Но здесь всё же есть своя особенность, связанная с «родимым пятном» аварэ – ритуальными синтоистскими корнями, относящимися к потустороннему миру. Кроме того, эта категория отмечена печальным буддийским взглядом на мир явлений и чувств как на преходящий, скоротечный и подверженный внезапному исчезновению. К X в. такое понимание прекрасного стало лейтмотивом японского искусства. «Если бы человеческая жизнь была вечной, – писал придворный поэт, а впоследствии буддийский монах, известный под именем Кэнко Хоси (1283–1352), – не было бы в ней столько скрытого очарования – «аварэ». В мире замечательно именно непостоянство». [4]

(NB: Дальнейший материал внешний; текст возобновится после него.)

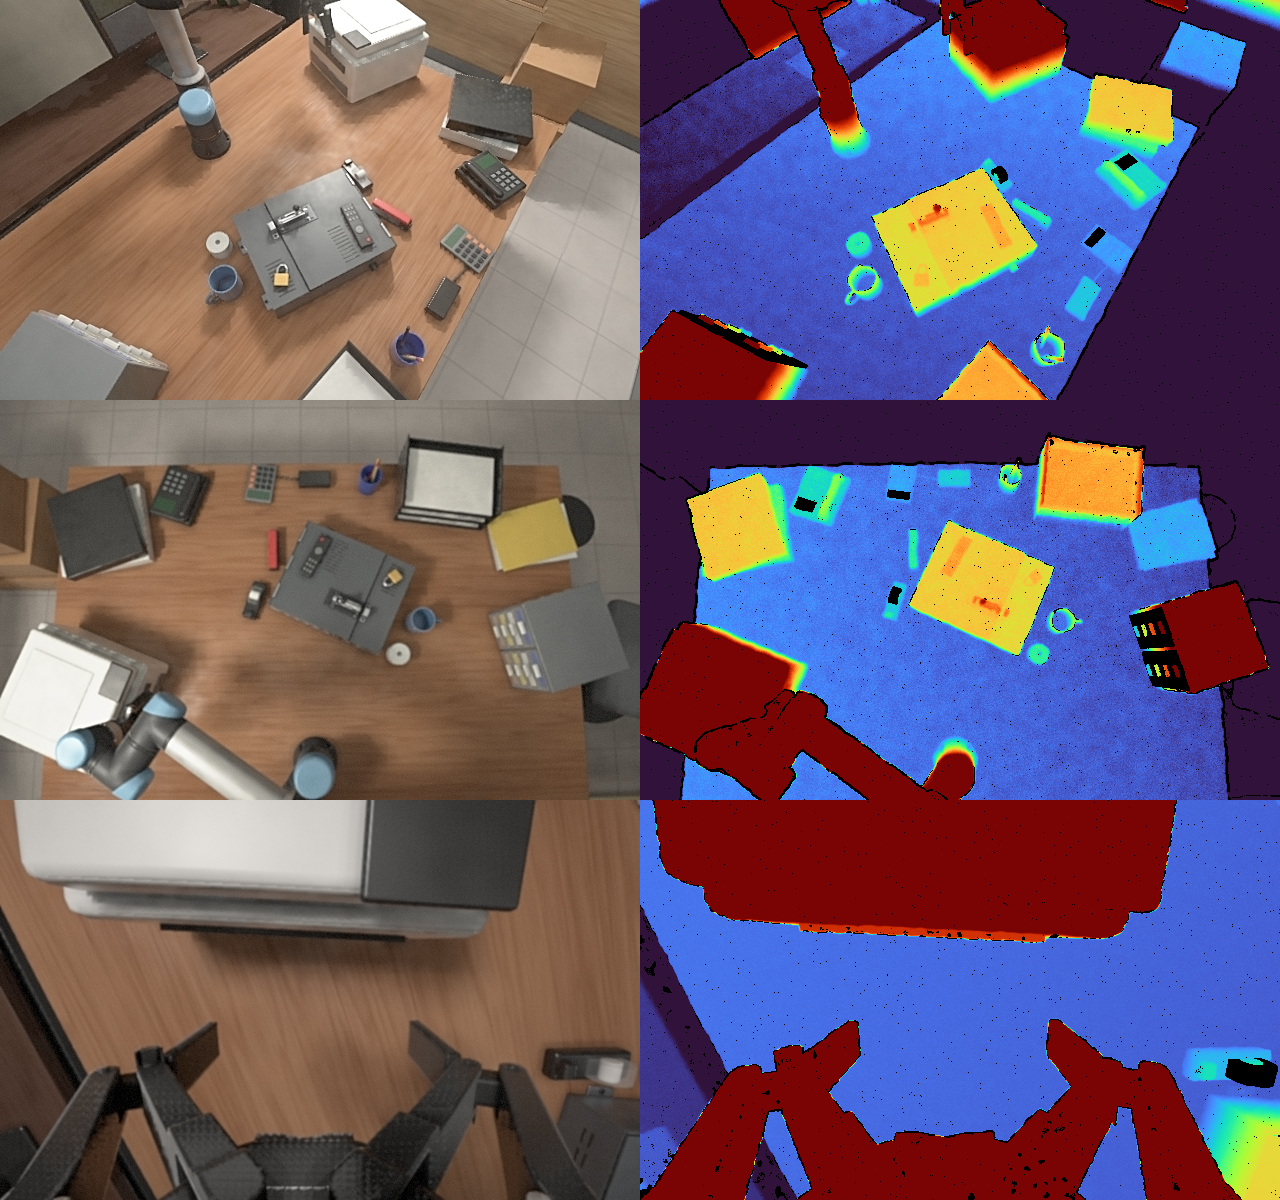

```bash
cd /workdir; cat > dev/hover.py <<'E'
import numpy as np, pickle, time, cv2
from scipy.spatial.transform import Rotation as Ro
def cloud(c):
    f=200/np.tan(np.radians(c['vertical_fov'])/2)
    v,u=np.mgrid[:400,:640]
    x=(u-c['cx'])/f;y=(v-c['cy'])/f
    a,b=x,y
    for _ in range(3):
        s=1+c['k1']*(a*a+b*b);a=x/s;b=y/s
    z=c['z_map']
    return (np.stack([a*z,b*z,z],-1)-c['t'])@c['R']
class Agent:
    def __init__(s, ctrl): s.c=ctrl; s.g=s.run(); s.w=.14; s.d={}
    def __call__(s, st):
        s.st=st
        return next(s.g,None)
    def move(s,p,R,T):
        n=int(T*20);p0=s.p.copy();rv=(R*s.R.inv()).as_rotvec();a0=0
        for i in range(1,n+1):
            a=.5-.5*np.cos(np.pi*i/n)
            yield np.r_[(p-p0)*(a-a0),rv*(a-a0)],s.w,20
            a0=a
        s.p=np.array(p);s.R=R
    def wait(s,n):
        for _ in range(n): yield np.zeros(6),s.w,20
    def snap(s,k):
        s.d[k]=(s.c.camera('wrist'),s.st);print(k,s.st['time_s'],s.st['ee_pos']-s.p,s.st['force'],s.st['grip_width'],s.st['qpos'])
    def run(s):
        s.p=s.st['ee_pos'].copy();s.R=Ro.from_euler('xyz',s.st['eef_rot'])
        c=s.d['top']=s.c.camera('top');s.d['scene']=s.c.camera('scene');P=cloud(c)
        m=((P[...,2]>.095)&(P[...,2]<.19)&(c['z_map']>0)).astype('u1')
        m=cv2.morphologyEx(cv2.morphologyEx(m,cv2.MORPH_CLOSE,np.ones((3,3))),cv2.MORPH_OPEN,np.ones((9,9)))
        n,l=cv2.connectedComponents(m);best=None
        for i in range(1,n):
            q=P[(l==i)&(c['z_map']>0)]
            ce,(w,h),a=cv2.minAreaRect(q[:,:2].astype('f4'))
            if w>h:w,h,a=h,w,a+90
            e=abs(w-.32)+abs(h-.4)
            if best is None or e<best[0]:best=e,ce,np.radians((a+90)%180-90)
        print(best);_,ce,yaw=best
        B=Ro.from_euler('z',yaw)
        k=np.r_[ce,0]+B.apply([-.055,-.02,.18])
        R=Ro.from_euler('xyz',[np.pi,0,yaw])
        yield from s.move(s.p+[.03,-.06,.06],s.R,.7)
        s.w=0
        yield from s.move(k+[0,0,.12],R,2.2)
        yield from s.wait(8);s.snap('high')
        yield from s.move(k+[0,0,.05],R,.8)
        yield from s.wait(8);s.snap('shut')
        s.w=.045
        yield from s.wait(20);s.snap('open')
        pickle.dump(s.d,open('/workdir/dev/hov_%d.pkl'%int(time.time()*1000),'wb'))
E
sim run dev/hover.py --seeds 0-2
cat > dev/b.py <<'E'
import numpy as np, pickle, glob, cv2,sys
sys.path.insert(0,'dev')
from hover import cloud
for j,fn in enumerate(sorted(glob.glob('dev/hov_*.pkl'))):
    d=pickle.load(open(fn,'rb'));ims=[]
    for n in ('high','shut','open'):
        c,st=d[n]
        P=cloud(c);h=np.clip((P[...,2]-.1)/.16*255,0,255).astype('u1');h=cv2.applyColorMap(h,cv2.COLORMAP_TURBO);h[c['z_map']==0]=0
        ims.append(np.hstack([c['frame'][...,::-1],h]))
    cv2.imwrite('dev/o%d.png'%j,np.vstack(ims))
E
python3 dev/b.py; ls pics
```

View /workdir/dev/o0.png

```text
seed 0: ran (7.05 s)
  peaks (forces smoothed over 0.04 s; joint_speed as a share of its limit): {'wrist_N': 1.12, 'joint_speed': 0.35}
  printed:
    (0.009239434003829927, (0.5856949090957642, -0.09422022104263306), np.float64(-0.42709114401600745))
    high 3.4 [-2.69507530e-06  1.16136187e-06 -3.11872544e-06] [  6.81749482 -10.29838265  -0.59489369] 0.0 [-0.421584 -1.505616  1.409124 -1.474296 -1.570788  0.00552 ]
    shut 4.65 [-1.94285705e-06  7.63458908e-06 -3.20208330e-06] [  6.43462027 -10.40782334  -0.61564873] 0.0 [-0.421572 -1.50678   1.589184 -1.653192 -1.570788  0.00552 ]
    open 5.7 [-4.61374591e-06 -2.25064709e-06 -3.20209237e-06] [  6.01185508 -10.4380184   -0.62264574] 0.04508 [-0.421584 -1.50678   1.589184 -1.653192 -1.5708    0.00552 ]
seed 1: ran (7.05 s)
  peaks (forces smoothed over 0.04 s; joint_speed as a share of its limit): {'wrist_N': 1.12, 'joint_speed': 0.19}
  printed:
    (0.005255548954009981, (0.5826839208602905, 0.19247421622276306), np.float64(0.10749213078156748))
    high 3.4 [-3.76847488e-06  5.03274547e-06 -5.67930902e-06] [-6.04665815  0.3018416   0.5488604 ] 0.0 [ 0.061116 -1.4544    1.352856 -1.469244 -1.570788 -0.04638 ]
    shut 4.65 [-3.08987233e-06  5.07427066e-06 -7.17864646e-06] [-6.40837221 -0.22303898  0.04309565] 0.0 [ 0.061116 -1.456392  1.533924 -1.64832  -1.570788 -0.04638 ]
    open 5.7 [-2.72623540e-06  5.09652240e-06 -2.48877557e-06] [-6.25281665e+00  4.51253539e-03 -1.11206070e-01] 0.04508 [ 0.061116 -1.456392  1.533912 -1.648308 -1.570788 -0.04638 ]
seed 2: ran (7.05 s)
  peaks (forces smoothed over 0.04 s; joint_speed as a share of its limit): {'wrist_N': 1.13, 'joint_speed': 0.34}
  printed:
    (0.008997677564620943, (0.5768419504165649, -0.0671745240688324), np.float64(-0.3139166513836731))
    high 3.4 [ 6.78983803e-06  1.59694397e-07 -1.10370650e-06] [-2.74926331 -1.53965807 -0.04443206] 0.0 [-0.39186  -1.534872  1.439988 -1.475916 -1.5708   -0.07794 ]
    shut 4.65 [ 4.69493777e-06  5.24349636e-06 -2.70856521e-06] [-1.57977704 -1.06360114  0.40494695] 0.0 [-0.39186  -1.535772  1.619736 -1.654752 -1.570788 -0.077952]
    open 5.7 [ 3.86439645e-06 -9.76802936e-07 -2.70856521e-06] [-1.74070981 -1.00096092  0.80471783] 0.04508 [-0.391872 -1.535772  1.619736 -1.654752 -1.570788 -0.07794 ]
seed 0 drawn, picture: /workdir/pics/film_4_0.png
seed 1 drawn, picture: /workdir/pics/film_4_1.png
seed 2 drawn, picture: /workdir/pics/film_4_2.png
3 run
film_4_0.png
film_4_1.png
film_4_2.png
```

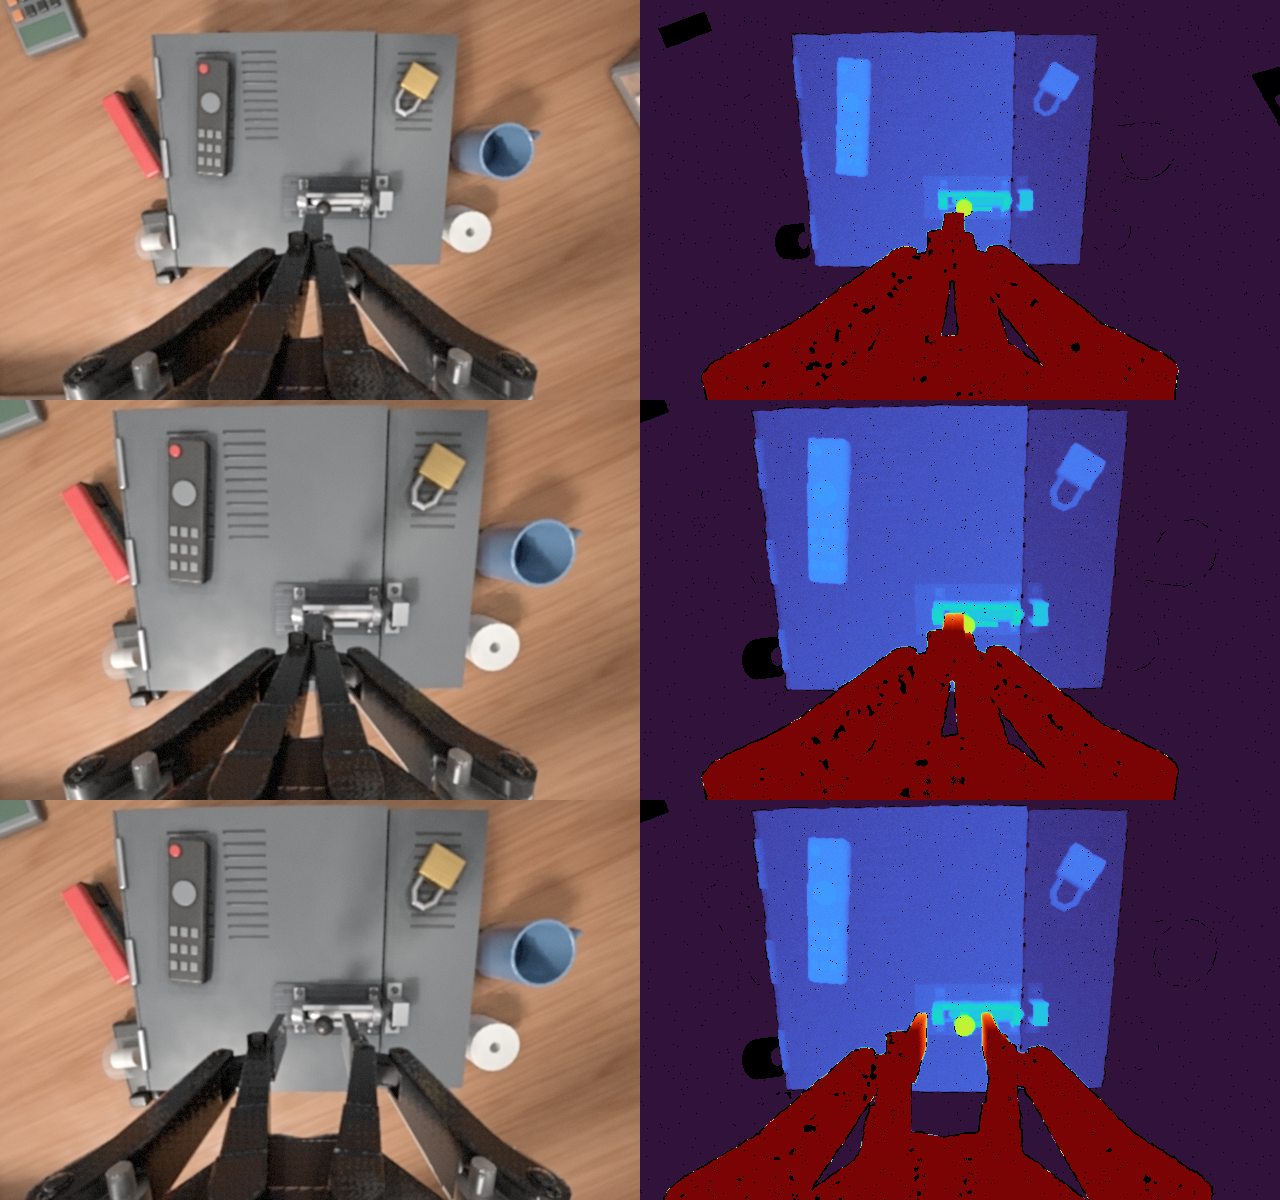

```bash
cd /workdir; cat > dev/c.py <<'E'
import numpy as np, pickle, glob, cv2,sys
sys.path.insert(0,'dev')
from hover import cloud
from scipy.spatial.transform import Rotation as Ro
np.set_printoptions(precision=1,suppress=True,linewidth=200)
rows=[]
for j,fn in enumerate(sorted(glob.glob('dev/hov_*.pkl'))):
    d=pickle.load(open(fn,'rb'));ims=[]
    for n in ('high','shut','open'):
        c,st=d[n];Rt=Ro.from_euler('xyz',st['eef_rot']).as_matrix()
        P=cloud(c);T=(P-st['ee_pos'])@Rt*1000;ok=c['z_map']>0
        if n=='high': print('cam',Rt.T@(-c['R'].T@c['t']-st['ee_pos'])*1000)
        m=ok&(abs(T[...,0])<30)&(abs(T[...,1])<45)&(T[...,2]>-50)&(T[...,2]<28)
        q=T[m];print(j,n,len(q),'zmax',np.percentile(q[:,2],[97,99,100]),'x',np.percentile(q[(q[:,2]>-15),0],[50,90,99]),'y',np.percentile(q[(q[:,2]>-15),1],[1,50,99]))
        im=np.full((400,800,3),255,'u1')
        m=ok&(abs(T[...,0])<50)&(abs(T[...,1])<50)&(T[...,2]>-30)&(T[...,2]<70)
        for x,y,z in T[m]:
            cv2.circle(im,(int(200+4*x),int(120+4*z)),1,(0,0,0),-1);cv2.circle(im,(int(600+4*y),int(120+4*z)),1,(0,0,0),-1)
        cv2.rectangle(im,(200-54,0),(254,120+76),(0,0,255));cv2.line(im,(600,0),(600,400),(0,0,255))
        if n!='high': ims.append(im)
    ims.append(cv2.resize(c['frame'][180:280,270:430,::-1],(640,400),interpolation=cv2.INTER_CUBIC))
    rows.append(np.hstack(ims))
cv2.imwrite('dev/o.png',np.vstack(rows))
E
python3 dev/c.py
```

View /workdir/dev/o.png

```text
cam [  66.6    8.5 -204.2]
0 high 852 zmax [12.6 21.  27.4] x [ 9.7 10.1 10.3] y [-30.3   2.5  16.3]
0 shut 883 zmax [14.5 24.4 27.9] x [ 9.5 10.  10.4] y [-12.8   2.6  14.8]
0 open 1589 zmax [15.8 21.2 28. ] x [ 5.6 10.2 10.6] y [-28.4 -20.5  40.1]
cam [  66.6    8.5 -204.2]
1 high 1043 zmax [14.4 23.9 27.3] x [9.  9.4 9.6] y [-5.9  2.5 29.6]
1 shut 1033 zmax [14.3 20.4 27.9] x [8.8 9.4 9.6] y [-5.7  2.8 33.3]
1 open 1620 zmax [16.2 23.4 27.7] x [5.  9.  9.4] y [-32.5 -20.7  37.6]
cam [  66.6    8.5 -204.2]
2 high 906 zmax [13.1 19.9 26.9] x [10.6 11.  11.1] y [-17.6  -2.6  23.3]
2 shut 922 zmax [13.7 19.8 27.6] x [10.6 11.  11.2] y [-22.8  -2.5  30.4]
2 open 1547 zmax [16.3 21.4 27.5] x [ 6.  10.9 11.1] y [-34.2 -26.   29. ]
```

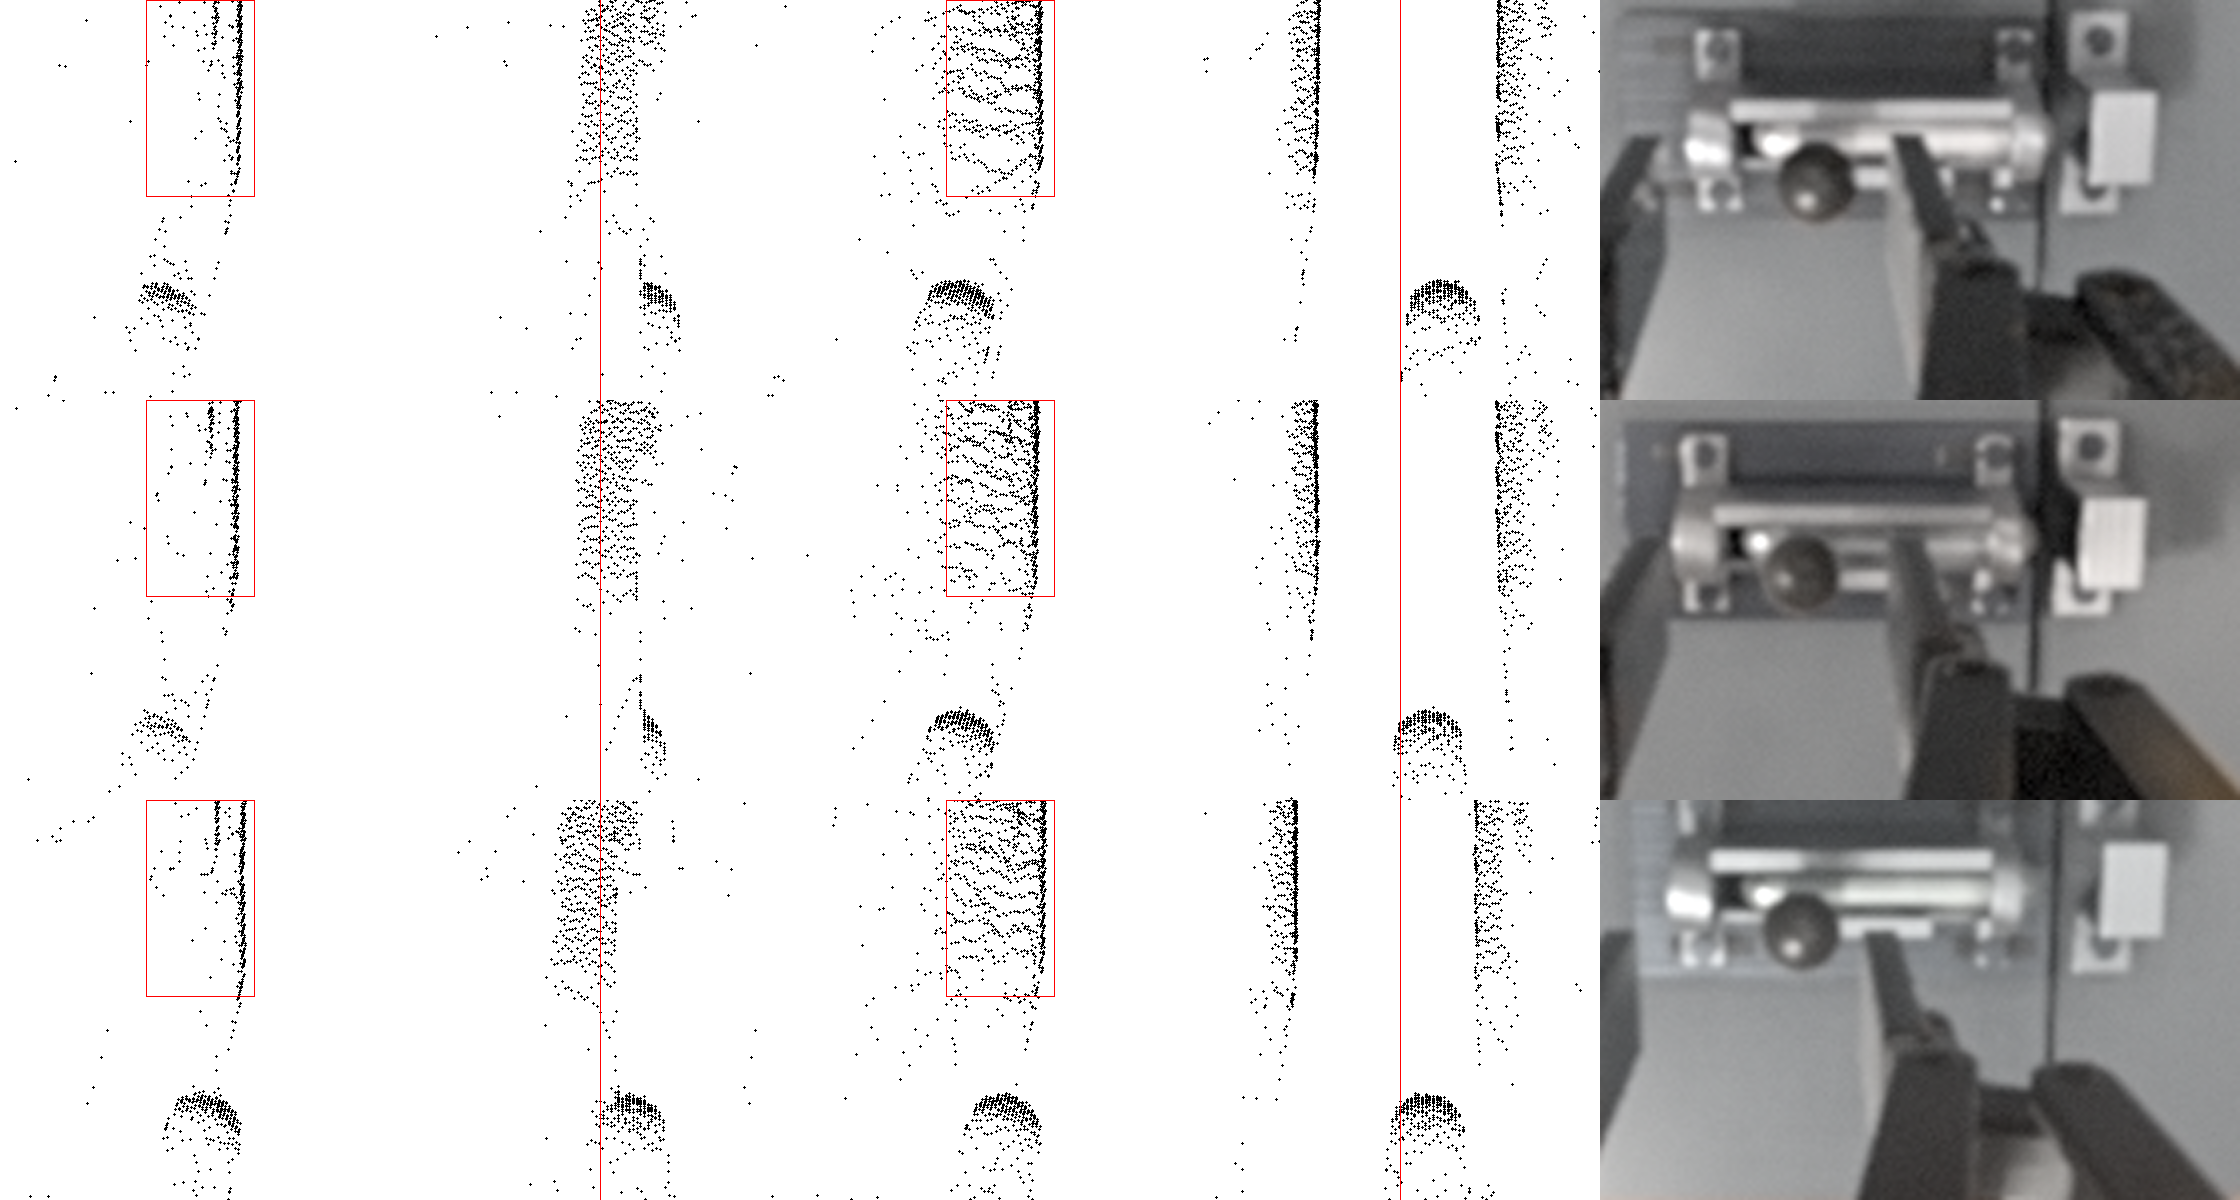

Требование отказа от всяких привязанностей, как одна из буддийских максим, вступало в противоречие с потребностью каждого живого существа в любви, обрекало его на переживание своей трагической раздвоенности. С одной стороны, по всеобщему убеждению, человеку, не испытавшему любви, недоступно постижение прекрасного – «аварэ», но с другой стороны, испытывающий любовь – это погрязший в привязанности к миру грешник. Метания между религиозным требованием и потребностью сердца приводили к состоянию обреченности, пониманию невозможности благоприятного перерождения для живого чувствующего сердца. Красота оказывалась неразрывно связанной с греховностью. Вот почему принято переводить аварэ как «печальное очарование вещей»: раздвоенность между религиозно-этическим и эстетическим идеалами в жизни, в искусстве и литературе неизбежно сопровождалась неуверенностью, неопределенностью, грустью. Таким образом, понятие «аварэ» означает не только красоту гармонии, красоту душевных движений, изысканность; оно одновременно подразумевает, что все это покрыто вуалью смерти и бренности. Этот второй оттенок значения будет ещё сильнее ощущаться в следующей исторически категории прекрасного – югэн.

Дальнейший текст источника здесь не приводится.